4.10. Anti-Tumor Effects of VP-DOX-PLs with US Irradiation
To investigate the anti-tumor effects of VP-DOX-PLs, MIA PaCa-2 cells (1 × 106) were injected subcutaneously into 5-week-old female Balb/C nude mice (n = 3, Raonbio, Seoul, Korea). When the tumor volume reached (30–50) mm3, each group of mice were intravenously injected at an equivalent dose of 5 mg/kg of doxorubicin and 1 mg/kg of verteporfin three times every two days. For ultrasound-positive groups, tumors were irradiated by the ultrasound (2.0 W/cm2, 50% duty cycle, 1 min per mouse) soon after i.v. injection. The volume of the tumor was measured by an external caliper based on the following formula: tumor volume = (length × width2)/2. The body weights were monitored during the experiment. At the end of the experiment, mice were sacrificed, and the tumors and major organs were examined for histological analysis. For histological analysis, a part of the excised tumors and major organs were fixed in 4% paraformaldehyde, embedded in paraffin, sectioned (5 μm), and stained with an H&E and TUNEL assay kit following the manufacturer’s protocols.

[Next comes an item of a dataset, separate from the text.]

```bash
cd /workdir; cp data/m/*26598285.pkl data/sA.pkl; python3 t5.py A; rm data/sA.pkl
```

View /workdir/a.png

4.11. Statistical Analysis
All experimental data obtained from the cultured cells and animals are expressed as the mean ± standard error from at least 3 independent experiments. The statistical significance of the difference between experimental and control groups was determined by Student’s t-test. Statistical significance was established at p < 0.05, and significant differences are shown by asterisks in the figures.